Aaron had a great opener. At the very first MIX in 2005, Aaron presented Vista gadgets using MySpace photos. In the audience someone shouted, "open up your API." A few years later, Aaron was back at MIX announcing that MySpace API, albeit only 6 months after development started on it. :)

I then took over with the technical stuff. I spoke about the principles of REST, and how an API using RESTful services made sense to us. Then I jumped into how WCF actually implements RESTful services. I genuinely believe our API is the first of its kind. That is, its the first fully RESTful service built upon WCF. We actually started development with WCF 3.5 beta 2 out in August. The bits we needed for our API were not RTM until December, when we already reached critical milestones in the API development. Add to that the total absence of documentation, we were able to impress the internal WCF team with what strides we were able to take WCF to. Some of the cool features created were custom channels that could be turned off and on real easily. These channels would effectively intercept messages high in the call stack to do specific functions on incoming requests. Our demo showed off two custom channels: OAuth and HighLowREST.
The OAuth channel provides a layer of authentication checking per the newly adopted OAuth standard that is currently being flaunted on the web.
The HighLowREST channel is a bit more complicated. For those familiar with REST, they know that HttpMethods are the vehicle of all requests, and that PUT and DELETE are two valid Http methods. Many clients out there, however, do not support PUT and DELETE calls simply because they haven’t had common usage for the past decade or so. In order to bridge those "Low-REST" clients into our "High-REST" service which supports PUTs and DELETEs, we had to add a custom channel to make the service agnostic to that complexity. More details in the video though :).
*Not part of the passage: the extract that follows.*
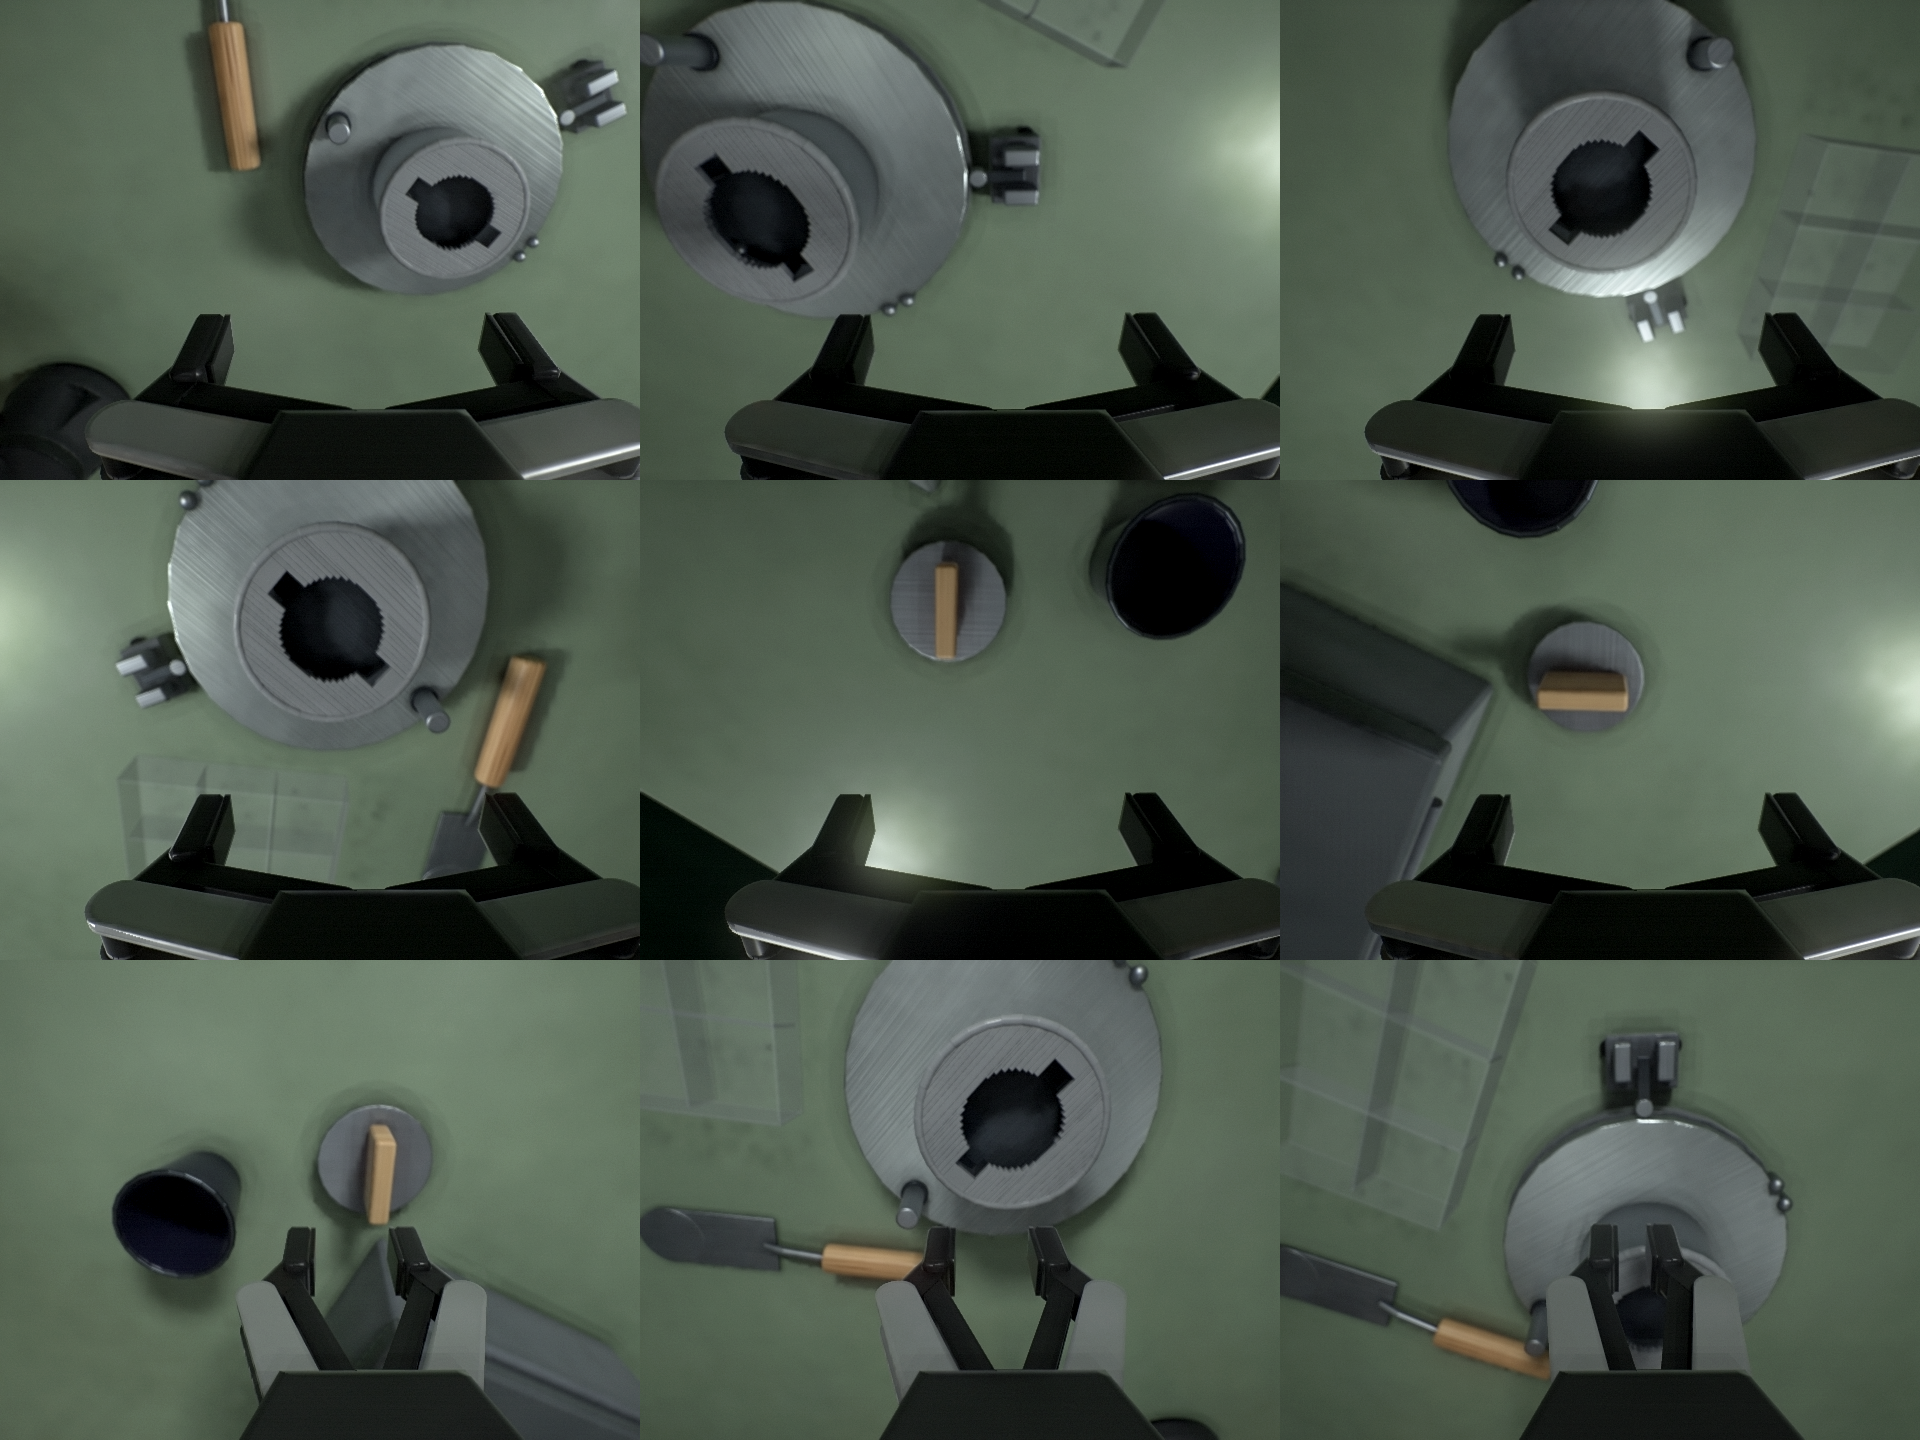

We also added cool http-like exception handling. You can now throw a ResourceNotFoundException or a BadRequestException anywhere in the code, and it will transform to the appropriate http status code on the reply (i.e. 404, 403).
I am definitely leaving out much more of what we did in our demo, but the good news is that we made it available for people to download. The theme adopted by some of the MySpace guys on the presentation was a RESTful Chess API where you can PUT chess moves, and GET game moves, etc.. Get the source code here.

The video for the session is also available online at visitmix.com, or you can just get it directly through here

All in all, the presentation went well thanks to all the help and effort that went into it. The WCF evangelist Vittorio Bertocci was more than helpful and patient with us. He also blogged about it on his site.